Matsushima. Die Kieferninseln. Eine – vertraut man Reiseführern und Internetportalen – der drei schönsten Landschaften in Japan. Ein Gebiet mit ca. 250 Inseln, alle mit Kiefern bewachsen. Für die Japaner, bei denen die Betrachtung der Natur und deren Beschreibung als Kunstform gilt, üben die Kieferninseln eine wahre Anziehungskraft aus. Matsuo Basho, einer der bedeutendsten Haiku-Dichter der japanischen Literaturgeschichte, beschrieb diese Inseln auf seiner Reise – eine Reise, die auch Poschmanns Hauptcharakter Gilbert Silvester unternimmt.

Teetrinker und die Mystik

Die Umstände allerdings, die sind komplett verschieden. So bringt Gilbert – seines Zeichens übrigens Bartforscher im Rahmen eines Drittmittelprojektes – ein Traum dazu, Hals über Kopf nach Tokio zu fliegen. In ein Teetrinkerland, von dem er selbst als Verfechter der Kaffeekultur so gar nichts hält. Zu viel Mystik, wenig Handfestes.

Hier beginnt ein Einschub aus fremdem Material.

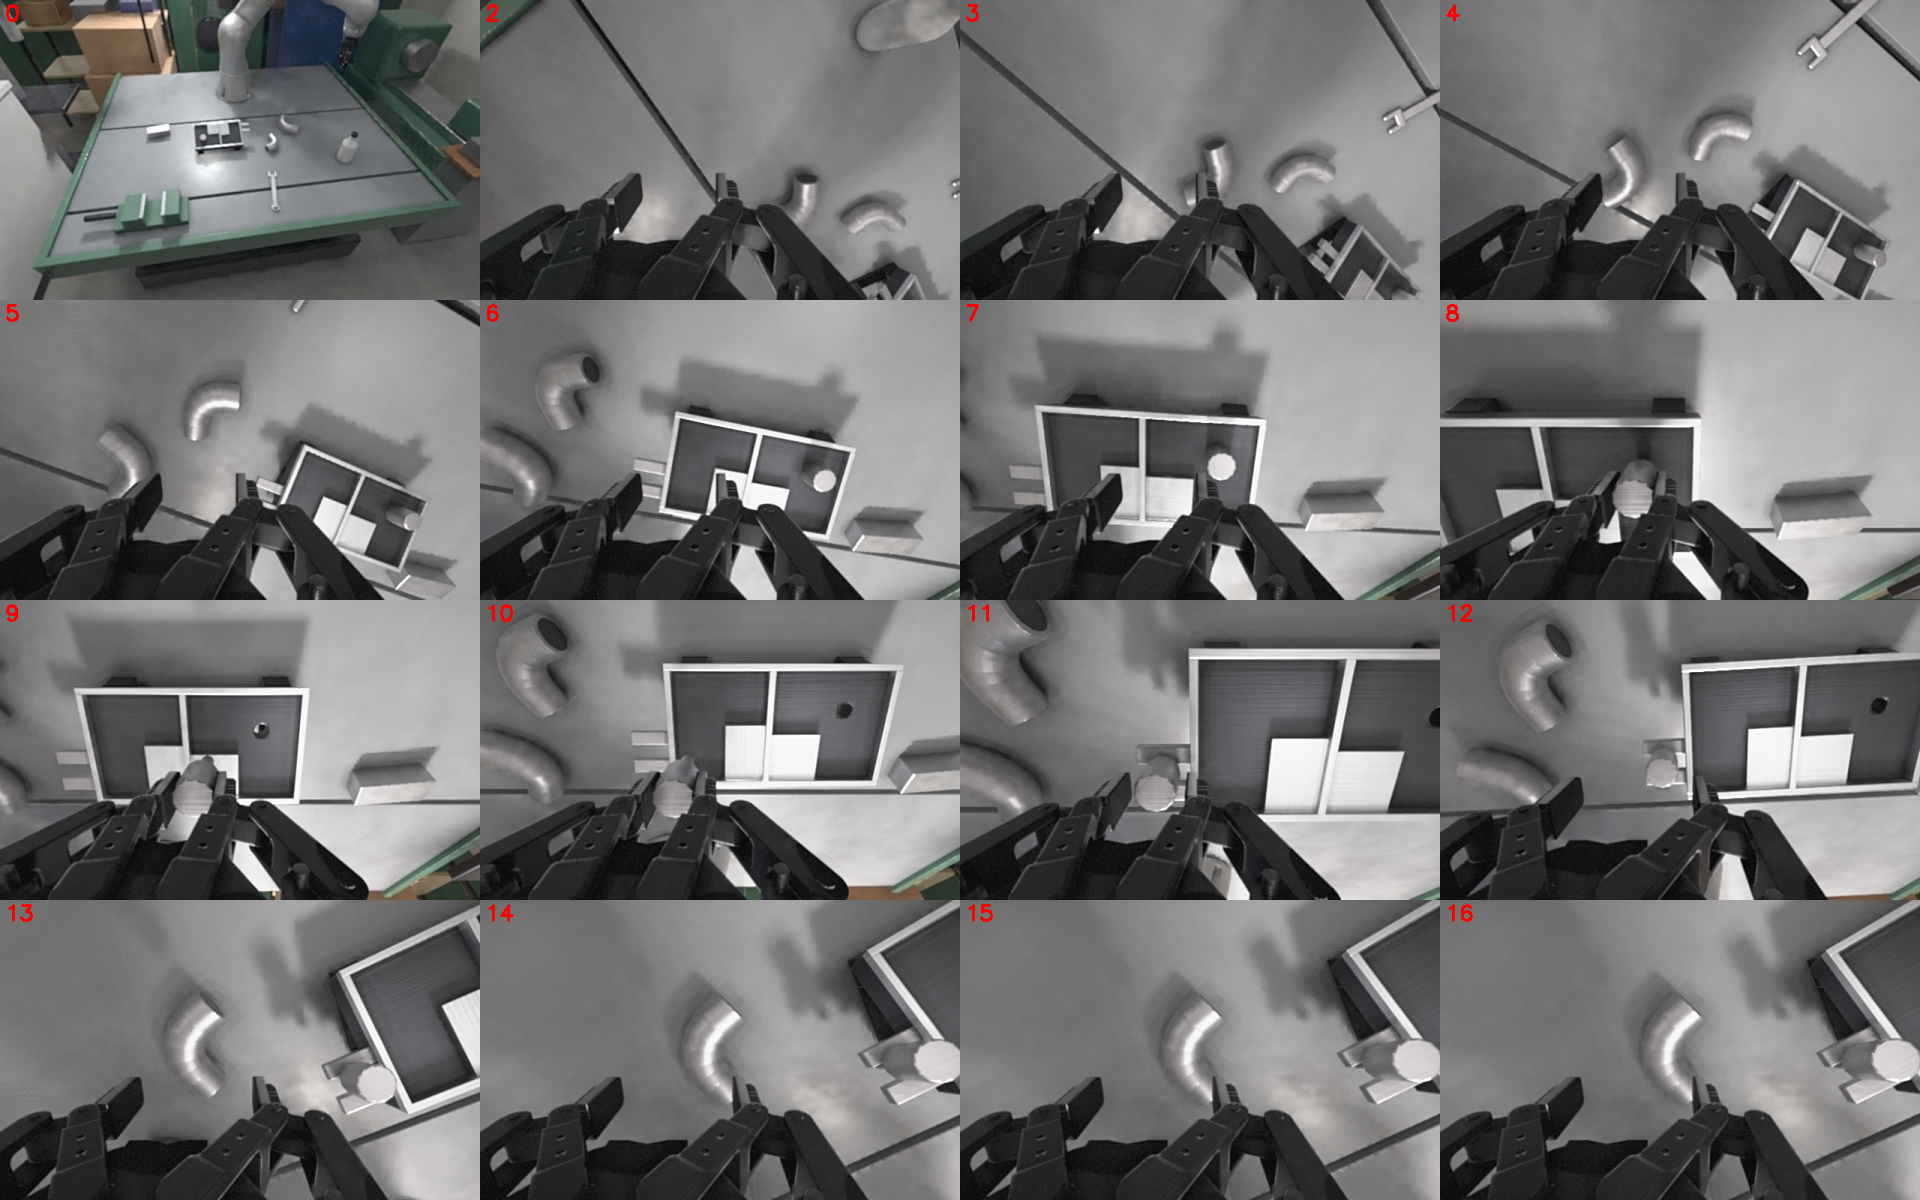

Gilbert ist stur, fast schon verbohrt in seinen Meinungen und Ansichten und nicht in der Lage, das eigene Verhalten zu hinterfragen. Warum regt sich seine Frau nur auf? Es ist schließlich sein gutes Recht zu verschwinden, nachdem sie ihn betrogen hat. Dass die Idee des Betruges nur auf einem Traum basiert, ist für Gilbert nicht von Bedeutung.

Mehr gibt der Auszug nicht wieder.